The final story, once again, is just one man, some nondescript business type who doesn’t want to associate with anyone. He accidentally gets locked in an abandoned store and, as he tries to get out, falls into an open elevator shaft. The elevator starts to descend and, just before he’s about to be crushed, a door opens and he rushes through it. He turns out to be trapped in a small concrete cell where the walls can move—at one point revealing a wall of spikes that nearly impale him, but stop just short, at another, allowing space for a bottle of beer to be rolled to him. He remains there for an unspecified amount of time, becoming an alcoholic, before a door opens to let him out. He stumbles into the light, asking passers-by for help, but he just seems like a crazy bum. A businessman tells him to “get a job,” and then walks into the same abandoned store, presumably to get trapped the same way, before the original man can manage to shout, “No!”

The last piece, admittedly, felt like something we would see today. Think of things like Saw or even Oldboy where there isn’t so much a logic as a sense of “here are ways to hurt someone.” Again, like the first story, there isn’t any character. He’s just an object that stuff is done to. However, this one does at least have a mystery built into it—what is this place and what is going on? That the short doesn't provide an answer works for me. It’s basically an unnerving tone poem and isn’t trying to be anything more.

Then, of course, there’s the frame narrative where Talmudge is shocked by what’s happened to all these people and the mortician says they all deserved it. He gives an uninspired moralizing speech about people needing to be kind to one another and it feels like the movie is trying to make it seem like each person violated one of the seven deadly sins, but there aren’t enough people to hit all the sins.

After his speech, one casket remains and Talmudge asks what their sin was. The mortician says “infidelity” and reveals that it’s empty. Talmudge flees and is chased through the streets by the cabbie who dropped him off before. Turns out he’s the mistress’ husband and shoots Talmudge. The final shot is an ambulance loading the body into the back while the mortician sits in the passenger seat smiling.

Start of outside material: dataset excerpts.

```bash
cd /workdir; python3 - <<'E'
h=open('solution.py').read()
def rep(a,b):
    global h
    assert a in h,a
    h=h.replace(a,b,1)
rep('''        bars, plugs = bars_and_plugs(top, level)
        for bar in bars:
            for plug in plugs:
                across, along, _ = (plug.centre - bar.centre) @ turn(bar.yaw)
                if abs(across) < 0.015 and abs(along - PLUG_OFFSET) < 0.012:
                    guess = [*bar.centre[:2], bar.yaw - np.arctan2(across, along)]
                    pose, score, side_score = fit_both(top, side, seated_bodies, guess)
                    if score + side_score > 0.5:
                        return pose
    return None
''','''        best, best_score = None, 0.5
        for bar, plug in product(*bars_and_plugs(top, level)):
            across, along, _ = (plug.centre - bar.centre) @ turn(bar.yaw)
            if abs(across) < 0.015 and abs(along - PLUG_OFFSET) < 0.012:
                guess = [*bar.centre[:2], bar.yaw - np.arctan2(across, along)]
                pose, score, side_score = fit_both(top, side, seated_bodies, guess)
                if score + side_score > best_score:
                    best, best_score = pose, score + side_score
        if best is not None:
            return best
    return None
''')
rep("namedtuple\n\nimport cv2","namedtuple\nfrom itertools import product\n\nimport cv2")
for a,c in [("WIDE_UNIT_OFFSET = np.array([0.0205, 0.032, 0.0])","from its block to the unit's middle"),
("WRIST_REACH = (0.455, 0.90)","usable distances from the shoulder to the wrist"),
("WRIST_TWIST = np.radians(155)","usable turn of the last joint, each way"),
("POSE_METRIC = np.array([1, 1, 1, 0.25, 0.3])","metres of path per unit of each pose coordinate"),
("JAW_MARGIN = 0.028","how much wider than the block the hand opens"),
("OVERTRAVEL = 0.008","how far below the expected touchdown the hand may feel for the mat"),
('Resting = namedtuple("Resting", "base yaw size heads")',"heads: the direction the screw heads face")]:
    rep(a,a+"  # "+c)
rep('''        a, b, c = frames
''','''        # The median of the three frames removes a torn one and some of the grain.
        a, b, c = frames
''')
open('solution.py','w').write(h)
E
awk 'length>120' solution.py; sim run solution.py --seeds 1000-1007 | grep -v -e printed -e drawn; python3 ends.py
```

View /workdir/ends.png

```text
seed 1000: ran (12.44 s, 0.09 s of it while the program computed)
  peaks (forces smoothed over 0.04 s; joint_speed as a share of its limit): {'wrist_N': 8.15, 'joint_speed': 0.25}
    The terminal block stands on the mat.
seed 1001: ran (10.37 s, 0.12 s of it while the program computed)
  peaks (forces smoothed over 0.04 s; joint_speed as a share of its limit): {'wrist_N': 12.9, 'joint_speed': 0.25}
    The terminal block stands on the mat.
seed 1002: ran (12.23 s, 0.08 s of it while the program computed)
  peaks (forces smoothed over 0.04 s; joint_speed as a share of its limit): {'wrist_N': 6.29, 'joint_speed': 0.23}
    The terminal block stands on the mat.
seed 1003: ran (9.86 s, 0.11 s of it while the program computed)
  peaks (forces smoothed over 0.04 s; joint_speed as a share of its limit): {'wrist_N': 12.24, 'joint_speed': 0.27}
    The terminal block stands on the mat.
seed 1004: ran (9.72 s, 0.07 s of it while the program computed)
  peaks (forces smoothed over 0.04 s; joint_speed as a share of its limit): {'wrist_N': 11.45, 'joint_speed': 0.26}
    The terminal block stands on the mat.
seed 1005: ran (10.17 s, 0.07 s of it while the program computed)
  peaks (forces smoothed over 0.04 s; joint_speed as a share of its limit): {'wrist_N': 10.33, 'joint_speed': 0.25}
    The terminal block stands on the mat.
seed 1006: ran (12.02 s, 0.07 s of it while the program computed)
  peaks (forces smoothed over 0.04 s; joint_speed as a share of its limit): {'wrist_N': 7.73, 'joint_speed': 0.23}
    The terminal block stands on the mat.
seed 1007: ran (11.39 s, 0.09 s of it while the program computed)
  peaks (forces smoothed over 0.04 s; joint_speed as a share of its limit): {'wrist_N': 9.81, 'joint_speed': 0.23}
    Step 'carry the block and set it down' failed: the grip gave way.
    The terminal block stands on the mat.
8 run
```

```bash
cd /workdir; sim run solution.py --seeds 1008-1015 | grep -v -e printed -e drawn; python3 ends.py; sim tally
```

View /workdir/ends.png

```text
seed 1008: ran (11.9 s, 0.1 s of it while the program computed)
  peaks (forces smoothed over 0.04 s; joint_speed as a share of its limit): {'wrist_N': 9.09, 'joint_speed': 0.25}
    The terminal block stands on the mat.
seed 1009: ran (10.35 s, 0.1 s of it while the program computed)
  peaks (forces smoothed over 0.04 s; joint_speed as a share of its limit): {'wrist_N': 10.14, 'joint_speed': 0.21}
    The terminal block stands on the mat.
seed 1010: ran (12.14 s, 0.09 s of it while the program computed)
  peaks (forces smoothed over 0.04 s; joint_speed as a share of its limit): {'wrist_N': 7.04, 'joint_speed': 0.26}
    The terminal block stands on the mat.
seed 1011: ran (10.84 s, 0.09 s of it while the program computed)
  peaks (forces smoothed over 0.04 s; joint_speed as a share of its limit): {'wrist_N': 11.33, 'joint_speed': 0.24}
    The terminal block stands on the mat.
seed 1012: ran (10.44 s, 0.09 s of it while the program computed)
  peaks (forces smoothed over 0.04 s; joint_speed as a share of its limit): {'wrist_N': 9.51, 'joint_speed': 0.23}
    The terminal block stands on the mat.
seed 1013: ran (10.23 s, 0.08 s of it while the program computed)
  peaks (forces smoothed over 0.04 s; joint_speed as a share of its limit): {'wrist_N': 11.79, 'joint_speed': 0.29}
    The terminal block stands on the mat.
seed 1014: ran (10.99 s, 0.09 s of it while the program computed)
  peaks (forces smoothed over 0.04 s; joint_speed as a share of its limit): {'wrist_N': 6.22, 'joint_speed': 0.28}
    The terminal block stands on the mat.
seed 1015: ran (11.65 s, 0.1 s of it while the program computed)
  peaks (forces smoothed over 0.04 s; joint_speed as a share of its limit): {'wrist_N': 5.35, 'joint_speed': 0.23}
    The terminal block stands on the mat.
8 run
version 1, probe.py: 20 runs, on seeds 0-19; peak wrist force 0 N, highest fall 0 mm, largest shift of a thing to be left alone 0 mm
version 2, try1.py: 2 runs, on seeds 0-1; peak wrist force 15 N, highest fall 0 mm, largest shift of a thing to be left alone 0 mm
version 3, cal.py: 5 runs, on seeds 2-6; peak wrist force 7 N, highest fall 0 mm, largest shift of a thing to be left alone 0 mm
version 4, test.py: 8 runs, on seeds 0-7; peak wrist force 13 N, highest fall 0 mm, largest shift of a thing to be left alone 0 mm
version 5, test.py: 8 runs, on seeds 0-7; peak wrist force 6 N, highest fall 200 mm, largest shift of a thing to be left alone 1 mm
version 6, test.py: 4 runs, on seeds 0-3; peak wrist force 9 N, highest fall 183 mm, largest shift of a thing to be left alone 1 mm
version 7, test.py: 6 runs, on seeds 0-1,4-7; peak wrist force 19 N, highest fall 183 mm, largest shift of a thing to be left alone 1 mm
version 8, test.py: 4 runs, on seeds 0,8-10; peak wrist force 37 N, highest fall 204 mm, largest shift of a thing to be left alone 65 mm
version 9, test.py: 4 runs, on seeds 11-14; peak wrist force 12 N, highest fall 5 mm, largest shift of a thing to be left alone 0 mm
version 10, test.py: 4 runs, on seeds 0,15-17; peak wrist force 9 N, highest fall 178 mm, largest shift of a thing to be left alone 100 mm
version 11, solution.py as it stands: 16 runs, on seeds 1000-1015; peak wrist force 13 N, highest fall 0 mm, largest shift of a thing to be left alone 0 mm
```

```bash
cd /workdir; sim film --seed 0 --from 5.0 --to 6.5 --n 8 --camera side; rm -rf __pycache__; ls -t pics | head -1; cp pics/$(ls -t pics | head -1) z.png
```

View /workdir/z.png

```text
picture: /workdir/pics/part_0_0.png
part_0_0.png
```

To start, I don’t know why the original version of this movie was named Alien Zone It has nothing to do with aliens. The House of the Dead works because the whole movie is happening in a mortuary. Also, while my copy of Alien Zone on the Cult Cinema set is 1:30 longer than my copy of The House of the Dead on the Chilling set, I don’t think there’s any difference between the two (apart from The House of the Dead being the much better print). They have all the same stories so I think they’re just playing at different speeds. When I manage to sync both copies up, they fall out of sync pretty quickly.

As to the quality of the movie itself, obviously I wasn’t thrilled by it. Anthology pieces are hard to do and you really have to demonstrate some neat idea that’s best served by being a short piece. The man trapped in the abandoned store is a neat idea. The detectives could have been spun out into an actual movie. The camera killer at least had the novelty of found-footage, but the producers couldn’t think of much to do with it. And the first piece was just poorly done. The movie, frankly, feels like a job application for a reboot of The Outer Limits or The Twilight Zone. Only it’s not good enough to land the job.

It’s not all bad, though. The two final pieces are interesting enough and the ideas are certainly useful if you’re trying to come up with an idea for a Call of Cthulhu session. Overall, though, it’s just not that great and it’s not particularly fun. I had mistakenly thought this was in the public domain, but it is not and I've removed my copy from the Internet Archive.